Opinion
23-00101-01-CR-W-BCW
05-21-2024
REPORT & RECOMMENDATION TO DENY DEFENDANT'S MOTION TO DISMISS
JILL A. MORRIS, UNITED STATES MAGISTRATE JUDGE
Before the Court is Defendant's Motion to Dismiss the Indictment. (Doc. 31) Defendant contests the constitutionality of the statute under which he is charged. For the following reasons, it is recommended that Defendant's motion be denied.
I. BACKGROUND
On May 16, 2023, the Grand Jury returned an Indictment charging Defendant with one count of being a felon in possession of a firearm, in violation of 18 U.S.C. §§ 922(g)(1) and 924(a)(2). (Doc. 1) On February 8, 2024, Defendant sought leave to file a motion to dismiss out of time. (Doc. 29) Leave was granted on February 12, 2024. (Doc. 30) Defendant then filed the instant motion to dismiss on February 16, 2024. (Doc. 31) The Government filed its suggestions in opposition on March 1, 2024. (Doc. 38) Defendant replied on March 14, 2024. (Doc. 42)
II. LEGAL ANALYSIS
Title 18, United States Code, Section 922(g)(1) makes it unlawful for a person “who has been convicted in any court of, a crime punishable by imprisonment for a term exceeding one year” to, inter alia, possess in or affecting commerce, a firearm.

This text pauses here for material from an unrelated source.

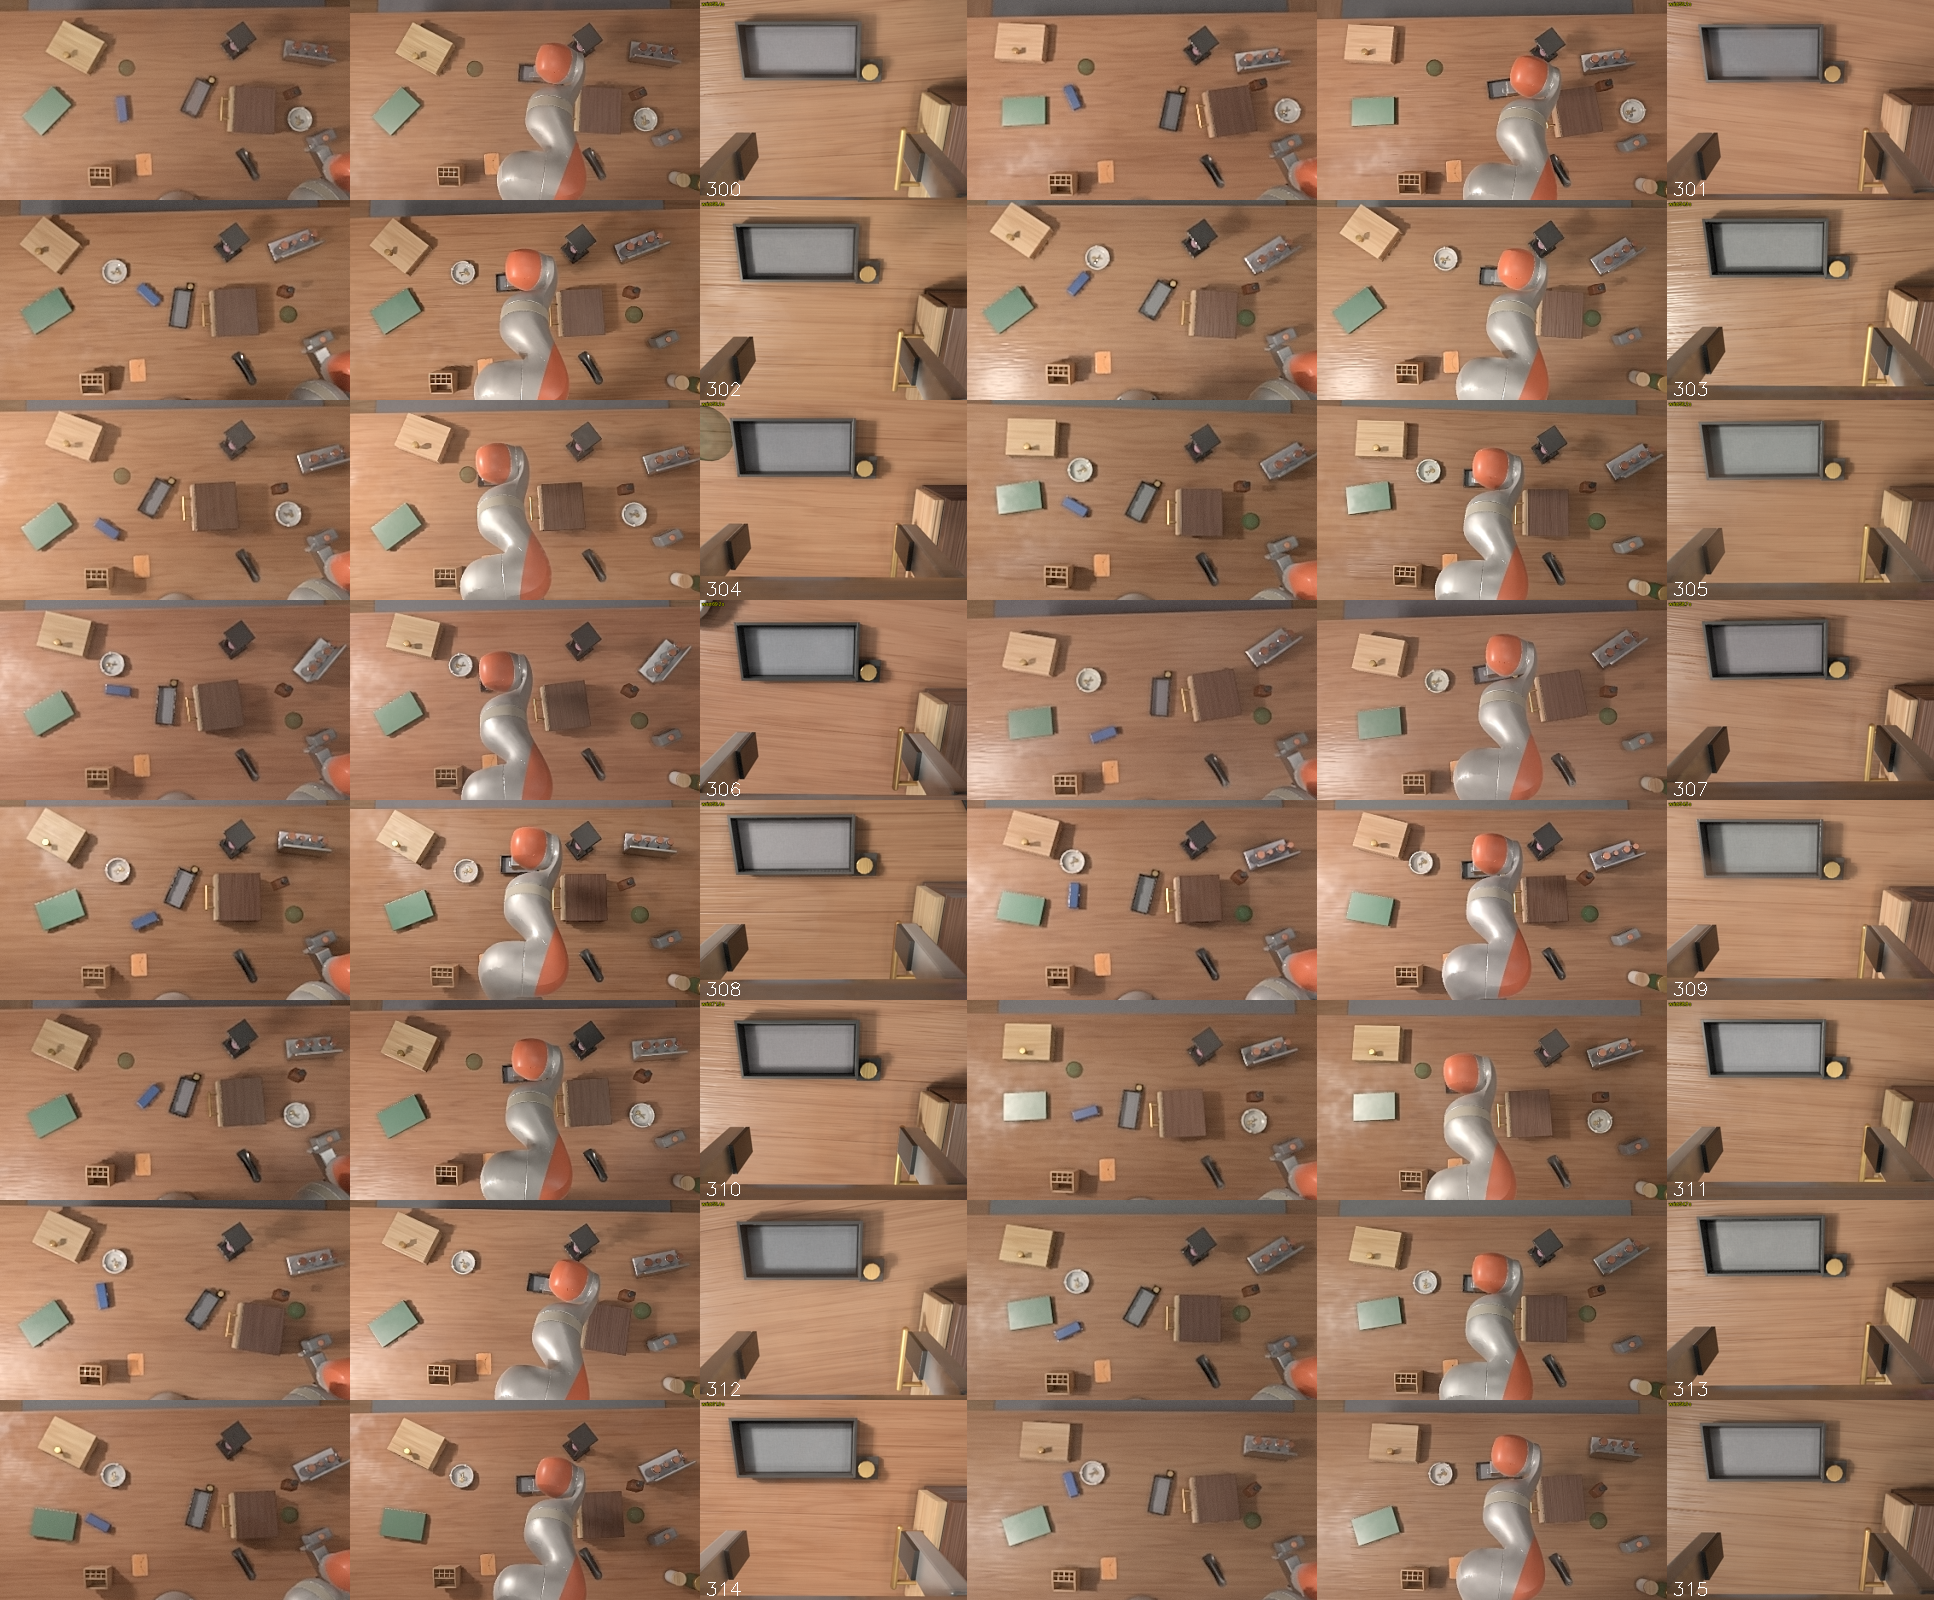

Defendant contends that the Indictment should be dismissed on grounds that 18 U.S.C. § 922(g)(1) violates the Second Amendment to the United States Constitution, both facially and as applied. Defendant additionally contends that the statute is unconstitutionally overbroad and that it violates the Fifth Amendment's due process clause. Each argument will be addressed in turn.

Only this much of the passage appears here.